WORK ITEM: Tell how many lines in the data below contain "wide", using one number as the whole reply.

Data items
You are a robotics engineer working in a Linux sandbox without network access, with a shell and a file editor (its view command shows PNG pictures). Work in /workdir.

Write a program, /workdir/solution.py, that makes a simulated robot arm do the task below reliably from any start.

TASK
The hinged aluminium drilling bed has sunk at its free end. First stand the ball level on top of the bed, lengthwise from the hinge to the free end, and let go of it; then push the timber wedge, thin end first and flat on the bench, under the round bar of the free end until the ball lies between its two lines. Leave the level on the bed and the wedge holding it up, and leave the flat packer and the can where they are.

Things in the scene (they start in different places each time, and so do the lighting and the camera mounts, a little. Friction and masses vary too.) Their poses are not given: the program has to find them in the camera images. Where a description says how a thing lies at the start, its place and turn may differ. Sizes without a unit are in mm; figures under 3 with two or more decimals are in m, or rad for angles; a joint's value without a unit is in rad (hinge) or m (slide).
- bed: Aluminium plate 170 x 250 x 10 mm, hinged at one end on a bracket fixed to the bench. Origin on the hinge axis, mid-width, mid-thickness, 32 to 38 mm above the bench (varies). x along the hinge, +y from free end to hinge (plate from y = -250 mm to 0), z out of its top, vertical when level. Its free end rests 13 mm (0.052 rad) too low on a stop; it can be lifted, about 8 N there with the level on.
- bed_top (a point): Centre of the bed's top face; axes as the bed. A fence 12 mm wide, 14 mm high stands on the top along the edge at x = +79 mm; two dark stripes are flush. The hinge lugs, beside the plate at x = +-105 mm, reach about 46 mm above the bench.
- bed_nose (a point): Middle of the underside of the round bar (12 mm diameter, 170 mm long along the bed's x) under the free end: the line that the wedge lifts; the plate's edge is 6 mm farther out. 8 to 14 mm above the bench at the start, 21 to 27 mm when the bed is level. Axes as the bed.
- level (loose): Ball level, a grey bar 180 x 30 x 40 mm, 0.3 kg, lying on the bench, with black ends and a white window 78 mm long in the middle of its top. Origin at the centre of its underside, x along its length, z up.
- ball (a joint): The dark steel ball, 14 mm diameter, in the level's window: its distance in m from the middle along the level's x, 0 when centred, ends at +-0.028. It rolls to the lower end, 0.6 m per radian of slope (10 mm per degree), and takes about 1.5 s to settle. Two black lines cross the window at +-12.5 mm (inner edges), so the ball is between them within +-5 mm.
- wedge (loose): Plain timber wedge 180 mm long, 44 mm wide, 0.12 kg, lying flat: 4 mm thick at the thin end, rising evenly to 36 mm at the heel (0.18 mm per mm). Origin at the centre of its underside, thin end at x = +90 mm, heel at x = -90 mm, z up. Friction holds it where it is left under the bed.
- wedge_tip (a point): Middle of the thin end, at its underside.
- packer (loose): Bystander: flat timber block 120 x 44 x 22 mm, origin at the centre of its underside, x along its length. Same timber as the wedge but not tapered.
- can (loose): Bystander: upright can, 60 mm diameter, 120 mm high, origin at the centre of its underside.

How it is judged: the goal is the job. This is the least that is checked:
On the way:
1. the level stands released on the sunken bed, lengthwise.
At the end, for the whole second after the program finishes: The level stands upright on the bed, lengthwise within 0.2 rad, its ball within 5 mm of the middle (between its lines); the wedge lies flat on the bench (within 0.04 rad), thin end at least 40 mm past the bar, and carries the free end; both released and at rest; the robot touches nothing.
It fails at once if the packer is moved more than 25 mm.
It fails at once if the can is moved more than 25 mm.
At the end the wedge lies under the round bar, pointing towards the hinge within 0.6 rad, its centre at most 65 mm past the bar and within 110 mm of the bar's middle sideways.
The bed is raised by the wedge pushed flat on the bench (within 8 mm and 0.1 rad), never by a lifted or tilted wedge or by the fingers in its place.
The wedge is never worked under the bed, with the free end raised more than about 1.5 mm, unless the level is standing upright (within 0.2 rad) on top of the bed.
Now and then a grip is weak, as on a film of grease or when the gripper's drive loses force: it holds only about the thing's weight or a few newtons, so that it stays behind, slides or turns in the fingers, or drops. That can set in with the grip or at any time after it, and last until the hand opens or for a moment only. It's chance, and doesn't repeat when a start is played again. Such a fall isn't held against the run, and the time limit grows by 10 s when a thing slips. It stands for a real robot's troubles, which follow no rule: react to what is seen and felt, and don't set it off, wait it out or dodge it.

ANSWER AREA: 2